Here I perform a GLS regression in R and the degrees of freedom is reported as "Degrees of freedom: 60 total; 58 residual". In this regression I see five parameters that are being estimated: the slope of the regression line, the intercept of the regression line, the residual standard deviation, the constant of the variance function, and the power of the variance function. When I go to generate prediction intervals for the regression line what degrees of freedom should I use? Anticipating the answer is not 55, why aren't the degrees of freedom 55?
library(nlme)
X <- c(1,1,1,1,1,1,1,1,1,1,4,4,4,4,4,4,4,4,4,4,
10,10,10,10,10,10,10,10,10,10,20,20,20,20,20,20,
20,20,20,20,30,30,30,30,30,30,30,30,30,30,40,40,
40,40,40,40,40,40,40,40)
Y <- c(1.07,1.01,0.99,1.09,0.94,1.00,1.01,0.98,1.00,
1.03,3.66,3.75,3.77,3.92,4.08,3.99,3.95,4.10,
3.88,4.04,10.13,10.2,9.77,10.28,8.71,9.79,9.82,
9.85,10.07,9.63,20.22,19.46,19.02,20.06,20.94,
19.92,19.96,20.04,19.67,19.96,31.04,31.4,31.84,
30.77,32.13,31.17,30.36,29.95,30.74,30.67,41.14,
40.29,42.77,38.36,39.17,39.61,40.73,39.42,40.72,
40.24)
m <- data.frame(X,Y)
fit <- gls(Y ~ X,weights=varConstPower(form = ~ X),data=m)
summary(fit)
Best Answer
Bottom line is that the differences between using 58 degrees of freedom and 55 degrees of freedom is negligible unless you are using likelihood-ratio tests. The standard t-test and F-based analysis of variance inference is not strongly affected by the (denominator) degrees of freedom in that range.
In linear regression the "degrees of freedom" are derived from the dimension of linear subspaces of the sample space and only involve the coefficients, not the residual standard deviation.

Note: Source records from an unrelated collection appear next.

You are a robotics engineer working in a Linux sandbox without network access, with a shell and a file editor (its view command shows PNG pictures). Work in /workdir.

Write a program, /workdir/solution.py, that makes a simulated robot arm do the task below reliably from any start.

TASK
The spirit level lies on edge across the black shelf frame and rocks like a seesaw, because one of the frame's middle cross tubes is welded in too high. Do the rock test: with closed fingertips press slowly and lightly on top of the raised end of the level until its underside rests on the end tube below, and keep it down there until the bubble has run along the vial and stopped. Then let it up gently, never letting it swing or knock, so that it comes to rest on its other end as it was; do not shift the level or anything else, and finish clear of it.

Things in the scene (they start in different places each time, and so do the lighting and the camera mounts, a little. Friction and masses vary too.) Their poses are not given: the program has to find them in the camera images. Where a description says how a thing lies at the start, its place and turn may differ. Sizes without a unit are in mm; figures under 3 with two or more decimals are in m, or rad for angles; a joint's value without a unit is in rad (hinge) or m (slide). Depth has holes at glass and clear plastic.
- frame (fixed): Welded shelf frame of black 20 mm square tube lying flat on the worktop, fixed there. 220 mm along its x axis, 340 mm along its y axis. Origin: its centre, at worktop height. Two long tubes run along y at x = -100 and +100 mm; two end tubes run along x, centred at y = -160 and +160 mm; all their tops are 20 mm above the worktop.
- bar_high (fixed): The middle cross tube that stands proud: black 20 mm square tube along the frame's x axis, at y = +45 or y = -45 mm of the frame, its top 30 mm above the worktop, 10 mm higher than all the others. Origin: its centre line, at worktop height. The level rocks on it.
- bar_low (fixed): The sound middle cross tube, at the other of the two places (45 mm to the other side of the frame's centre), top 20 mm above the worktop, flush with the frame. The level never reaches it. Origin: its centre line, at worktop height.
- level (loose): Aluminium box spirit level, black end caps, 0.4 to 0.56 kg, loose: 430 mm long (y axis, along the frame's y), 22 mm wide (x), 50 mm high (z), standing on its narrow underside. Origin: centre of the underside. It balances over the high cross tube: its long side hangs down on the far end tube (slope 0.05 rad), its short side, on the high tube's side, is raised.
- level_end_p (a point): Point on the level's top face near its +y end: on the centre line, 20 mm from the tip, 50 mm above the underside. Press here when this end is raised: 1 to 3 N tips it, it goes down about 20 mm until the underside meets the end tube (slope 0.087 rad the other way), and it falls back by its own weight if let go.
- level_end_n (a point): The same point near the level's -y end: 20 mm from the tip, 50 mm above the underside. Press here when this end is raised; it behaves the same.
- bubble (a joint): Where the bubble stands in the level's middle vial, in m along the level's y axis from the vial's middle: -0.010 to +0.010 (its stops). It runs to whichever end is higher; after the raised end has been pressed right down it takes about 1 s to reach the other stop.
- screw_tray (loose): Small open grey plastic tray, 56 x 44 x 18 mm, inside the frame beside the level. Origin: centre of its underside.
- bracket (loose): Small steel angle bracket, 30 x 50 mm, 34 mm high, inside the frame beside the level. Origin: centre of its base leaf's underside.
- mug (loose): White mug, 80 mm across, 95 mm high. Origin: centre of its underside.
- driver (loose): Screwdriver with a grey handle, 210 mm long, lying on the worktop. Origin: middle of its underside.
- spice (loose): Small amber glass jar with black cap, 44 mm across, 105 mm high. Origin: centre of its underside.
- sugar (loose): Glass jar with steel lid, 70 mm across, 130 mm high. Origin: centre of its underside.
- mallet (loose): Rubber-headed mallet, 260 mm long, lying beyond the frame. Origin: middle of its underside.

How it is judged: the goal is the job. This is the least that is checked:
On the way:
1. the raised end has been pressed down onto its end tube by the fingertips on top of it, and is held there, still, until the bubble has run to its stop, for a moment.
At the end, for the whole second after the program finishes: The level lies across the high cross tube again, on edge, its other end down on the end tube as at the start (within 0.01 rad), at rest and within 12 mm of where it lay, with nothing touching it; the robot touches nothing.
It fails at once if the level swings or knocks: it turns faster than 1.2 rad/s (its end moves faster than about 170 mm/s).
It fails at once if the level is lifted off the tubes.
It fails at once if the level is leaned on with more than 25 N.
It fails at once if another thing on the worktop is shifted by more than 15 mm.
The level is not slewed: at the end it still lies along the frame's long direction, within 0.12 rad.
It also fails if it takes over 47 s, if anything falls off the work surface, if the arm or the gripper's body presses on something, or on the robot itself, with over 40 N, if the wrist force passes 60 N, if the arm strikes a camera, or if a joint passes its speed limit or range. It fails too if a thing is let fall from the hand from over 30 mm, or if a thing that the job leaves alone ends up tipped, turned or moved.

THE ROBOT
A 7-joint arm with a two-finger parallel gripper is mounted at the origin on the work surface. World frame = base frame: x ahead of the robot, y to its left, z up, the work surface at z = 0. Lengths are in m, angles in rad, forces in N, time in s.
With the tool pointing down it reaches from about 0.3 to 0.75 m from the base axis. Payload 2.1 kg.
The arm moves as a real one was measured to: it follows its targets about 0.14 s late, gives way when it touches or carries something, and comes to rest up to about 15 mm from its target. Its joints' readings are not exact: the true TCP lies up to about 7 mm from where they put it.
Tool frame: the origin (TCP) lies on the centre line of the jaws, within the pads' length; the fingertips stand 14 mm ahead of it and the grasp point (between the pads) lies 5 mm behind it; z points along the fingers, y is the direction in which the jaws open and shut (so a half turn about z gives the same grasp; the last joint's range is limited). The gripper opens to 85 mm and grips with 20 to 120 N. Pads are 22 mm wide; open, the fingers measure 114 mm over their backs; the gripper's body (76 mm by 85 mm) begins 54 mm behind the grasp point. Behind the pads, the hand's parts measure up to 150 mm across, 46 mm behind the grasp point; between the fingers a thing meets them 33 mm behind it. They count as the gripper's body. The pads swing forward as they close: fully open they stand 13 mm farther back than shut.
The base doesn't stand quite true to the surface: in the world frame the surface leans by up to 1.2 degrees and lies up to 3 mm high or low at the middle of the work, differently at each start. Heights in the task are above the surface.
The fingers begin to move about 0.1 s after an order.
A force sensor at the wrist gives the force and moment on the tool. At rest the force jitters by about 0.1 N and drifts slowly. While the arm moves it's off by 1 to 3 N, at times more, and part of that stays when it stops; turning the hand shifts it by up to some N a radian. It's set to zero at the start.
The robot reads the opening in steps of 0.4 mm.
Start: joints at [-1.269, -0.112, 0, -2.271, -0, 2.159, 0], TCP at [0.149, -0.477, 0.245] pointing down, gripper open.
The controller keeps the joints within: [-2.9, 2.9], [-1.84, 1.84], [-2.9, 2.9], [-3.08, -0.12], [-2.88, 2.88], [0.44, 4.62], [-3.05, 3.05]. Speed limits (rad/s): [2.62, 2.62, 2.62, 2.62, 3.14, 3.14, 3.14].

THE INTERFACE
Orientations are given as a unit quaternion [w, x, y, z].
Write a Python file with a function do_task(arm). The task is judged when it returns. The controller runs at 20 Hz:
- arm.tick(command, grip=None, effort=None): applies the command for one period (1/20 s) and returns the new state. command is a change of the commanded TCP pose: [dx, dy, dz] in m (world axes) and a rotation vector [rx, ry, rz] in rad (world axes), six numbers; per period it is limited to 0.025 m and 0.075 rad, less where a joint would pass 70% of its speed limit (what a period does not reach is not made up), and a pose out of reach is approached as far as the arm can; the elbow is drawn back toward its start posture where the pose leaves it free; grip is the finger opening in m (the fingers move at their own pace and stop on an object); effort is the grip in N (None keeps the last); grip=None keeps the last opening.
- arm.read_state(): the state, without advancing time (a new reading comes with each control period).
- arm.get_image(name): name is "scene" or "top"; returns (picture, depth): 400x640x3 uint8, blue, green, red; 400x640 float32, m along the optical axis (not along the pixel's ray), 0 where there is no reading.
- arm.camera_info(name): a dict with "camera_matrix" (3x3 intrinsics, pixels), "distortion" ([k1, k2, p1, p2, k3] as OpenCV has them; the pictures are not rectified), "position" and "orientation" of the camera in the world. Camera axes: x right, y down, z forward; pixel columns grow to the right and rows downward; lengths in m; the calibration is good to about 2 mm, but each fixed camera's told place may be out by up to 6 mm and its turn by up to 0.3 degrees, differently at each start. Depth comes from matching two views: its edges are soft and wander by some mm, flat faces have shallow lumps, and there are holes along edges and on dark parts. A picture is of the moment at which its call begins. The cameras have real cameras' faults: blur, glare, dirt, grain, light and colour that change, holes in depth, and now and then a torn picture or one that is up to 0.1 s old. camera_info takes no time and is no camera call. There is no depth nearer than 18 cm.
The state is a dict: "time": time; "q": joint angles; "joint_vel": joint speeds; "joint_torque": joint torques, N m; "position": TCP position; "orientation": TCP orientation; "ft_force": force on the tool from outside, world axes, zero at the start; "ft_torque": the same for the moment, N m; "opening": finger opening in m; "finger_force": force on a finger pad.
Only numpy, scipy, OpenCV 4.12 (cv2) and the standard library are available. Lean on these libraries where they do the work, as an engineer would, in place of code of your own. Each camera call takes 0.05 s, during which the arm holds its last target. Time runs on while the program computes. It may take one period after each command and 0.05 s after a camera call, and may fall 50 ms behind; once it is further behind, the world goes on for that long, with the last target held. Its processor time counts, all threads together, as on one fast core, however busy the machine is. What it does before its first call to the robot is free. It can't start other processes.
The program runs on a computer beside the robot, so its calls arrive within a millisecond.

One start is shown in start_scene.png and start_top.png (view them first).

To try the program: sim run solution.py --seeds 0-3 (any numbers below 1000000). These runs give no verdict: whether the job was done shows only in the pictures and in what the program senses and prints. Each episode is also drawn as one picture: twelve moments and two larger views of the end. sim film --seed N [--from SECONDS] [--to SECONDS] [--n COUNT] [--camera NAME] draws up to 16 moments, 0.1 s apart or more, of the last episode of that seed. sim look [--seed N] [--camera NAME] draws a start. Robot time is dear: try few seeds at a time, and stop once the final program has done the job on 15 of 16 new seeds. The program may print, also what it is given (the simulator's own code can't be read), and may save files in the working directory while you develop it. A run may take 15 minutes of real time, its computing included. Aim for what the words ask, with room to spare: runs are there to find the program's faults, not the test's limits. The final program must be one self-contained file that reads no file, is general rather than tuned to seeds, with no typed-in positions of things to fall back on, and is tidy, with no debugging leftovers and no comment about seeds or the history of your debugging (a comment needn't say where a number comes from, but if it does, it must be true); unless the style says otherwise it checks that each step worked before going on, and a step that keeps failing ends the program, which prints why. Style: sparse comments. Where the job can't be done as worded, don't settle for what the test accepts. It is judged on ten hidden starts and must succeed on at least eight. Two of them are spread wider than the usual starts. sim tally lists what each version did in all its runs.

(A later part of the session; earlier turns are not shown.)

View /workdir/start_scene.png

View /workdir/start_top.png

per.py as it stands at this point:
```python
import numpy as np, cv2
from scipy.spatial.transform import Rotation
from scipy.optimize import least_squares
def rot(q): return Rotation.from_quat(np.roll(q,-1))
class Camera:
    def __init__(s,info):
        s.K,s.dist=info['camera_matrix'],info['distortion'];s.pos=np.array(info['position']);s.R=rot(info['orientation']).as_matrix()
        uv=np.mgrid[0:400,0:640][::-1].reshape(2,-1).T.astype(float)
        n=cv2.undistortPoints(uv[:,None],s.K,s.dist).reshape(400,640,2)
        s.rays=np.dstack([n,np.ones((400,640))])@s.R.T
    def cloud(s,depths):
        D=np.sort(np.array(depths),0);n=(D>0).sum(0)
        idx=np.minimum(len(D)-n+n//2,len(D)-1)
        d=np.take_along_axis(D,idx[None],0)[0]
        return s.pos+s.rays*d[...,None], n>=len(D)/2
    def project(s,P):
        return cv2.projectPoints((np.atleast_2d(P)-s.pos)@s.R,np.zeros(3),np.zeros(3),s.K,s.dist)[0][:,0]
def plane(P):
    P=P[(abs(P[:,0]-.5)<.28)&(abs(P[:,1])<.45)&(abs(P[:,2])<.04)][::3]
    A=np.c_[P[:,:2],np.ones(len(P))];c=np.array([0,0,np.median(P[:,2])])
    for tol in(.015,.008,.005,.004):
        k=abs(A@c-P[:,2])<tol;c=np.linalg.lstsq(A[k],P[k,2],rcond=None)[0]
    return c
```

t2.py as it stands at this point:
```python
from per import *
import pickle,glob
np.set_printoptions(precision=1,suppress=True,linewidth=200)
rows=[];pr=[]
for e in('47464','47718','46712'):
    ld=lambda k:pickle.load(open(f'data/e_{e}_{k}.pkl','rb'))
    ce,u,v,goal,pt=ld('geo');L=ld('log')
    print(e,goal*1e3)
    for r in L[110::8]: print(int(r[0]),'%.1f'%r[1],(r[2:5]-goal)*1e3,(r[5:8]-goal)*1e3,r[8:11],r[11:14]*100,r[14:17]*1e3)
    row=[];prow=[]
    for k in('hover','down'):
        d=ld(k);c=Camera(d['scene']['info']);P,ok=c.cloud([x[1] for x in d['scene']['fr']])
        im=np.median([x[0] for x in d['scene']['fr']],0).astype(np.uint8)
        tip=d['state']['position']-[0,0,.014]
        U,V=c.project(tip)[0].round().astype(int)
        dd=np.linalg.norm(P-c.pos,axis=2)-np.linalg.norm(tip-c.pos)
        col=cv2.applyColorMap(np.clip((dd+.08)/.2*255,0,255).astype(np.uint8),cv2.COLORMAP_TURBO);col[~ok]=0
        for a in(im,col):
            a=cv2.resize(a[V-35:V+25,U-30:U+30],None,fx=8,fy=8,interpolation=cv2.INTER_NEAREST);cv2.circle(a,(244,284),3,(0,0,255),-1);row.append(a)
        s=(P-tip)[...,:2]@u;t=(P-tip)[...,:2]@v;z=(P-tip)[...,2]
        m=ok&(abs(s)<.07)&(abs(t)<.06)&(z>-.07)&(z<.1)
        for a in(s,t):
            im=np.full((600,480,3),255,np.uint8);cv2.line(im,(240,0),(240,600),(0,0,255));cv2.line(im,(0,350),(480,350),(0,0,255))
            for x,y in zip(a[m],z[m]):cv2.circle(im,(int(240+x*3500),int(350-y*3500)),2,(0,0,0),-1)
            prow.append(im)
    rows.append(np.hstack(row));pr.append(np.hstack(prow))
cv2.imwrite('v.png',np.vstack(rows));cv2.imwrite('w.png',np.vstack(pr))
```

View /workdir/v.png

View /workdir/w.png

So if you have 60 observations and fit a linear model with two coefficients the residuals must lie in the subspace orthogonal to the two-dimensional span of the model matrix. The dimension of the residual subspace is 58 hence 58 degrees of freedom.
It comes down to how you want to use the degrees of freedom. If you are counting parameters for a likelihood-ratio test there are five parameters in this model. If you are using t and F distributions for inference about the coefficients we would generally use 58 and recognize that we are making inferences conditional on the fitted variance function.